All is not lost, though. First, if you're a Microsoft Visual C++ or Visual Basic aficionado, creating a Word document is certainly easy enough in its own right; adding a reference to msmxl.dll provides your code with the XML smarts necessary to fill in the text-goes-here blanks and voilá, there's your Word document complete with XML contents.

If you're not a programmer (or just don't want to get into it), you can't do much about creating a Word document per se. However, you can take advantage of the fact that Word can read certain text-only formats that contain "formatting instructions" as well. The two most common formats like that are Rich Text Format (RTF) and of course HTML. XSLT can easily transform XML into either of those formats, as long as you understand their syntaxes. (Therein may lie the rub; RTF is notoriously under-documented, which may drive you to HTML.) Depending on your environment, you may be interested in XML2RTF, a Java bean suite developed by IBM's alphaWorks people. More information about XML2RTF is available from alphaWorks.

XML to PDF

This task is easier than the first problem, thanks to the work of a substantial number of developers who've already tackled it.
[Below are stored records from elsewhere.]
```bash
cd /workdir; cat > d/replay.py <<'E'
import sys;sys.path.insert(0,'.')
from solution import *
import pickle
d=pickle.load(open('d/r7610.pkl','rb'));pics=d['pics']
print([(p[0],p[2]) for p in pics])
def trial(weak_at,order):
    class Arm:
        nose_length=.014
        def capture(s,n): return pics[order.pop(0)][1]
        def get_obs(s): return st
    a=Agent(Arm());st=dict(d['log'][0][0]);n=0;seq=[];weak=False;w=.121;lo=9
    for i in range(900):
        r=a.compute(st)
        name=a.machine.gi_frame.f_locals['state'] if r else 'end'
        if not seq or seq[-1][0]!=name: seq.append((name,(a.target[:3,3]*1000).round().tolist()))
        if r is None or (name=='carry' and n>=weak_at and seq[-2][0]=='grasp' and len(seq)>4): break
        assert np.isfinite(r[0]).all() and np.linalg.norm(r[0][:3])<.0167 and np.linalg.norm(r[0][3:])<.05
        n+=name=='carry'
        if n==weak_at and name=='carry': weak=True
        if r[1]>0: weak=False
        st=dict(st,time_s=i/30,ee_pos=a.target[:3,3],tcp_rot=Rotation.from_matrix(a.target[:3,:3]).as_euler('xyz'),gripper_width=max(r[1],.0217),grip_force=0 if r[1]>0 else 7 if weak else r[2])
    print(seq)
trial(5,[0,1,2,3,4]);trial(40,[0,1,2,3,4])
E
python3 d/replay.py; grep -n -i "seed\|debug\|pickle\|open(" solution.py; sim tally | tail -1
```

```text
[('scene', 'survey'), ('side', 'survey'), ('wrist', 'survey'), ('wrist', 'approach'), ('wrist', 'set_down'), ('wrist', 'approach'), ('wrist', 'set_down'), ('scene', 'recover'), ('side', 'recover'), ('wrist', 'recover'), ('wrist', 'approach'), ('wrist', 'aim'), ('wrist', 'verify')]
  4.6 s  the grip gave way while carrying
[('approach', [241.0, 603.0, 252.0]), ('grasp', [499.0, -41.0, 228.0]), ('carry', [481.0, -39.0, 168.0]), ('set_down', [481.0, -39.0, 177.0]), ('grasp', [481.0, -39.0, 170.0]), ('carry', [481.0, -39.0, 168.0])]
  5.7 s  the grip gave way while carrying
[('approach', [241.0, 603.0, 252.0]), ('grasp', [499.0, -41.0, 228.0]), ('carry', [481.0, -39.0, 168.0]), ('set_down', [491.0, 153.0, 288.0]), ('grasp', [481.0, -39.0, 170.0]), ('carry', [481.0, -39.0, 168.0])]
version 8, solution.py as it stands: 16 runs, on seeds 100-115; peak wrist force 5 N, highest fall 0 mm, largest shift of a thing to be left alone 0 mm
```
Let's take a look at two existing products; both convert XSL formatting objects (FOs) to PDF. (Therein may lie another rub, of course, since the XSL-FO standard isn't final.) They are

Dynamically

Whether, or how, you can create either Word or Acrobat PDF files "dynamically" depends on what you mean by that word. If you choose the programming approach, well, anything is theoretically possible. (That's what I tell my clients. Of course, I immediately follow it up with, "On the other hand, some things just aren't worth doing.") If not, it depends on the capabilities of such packages as FOP and XEP and your own performance requirements.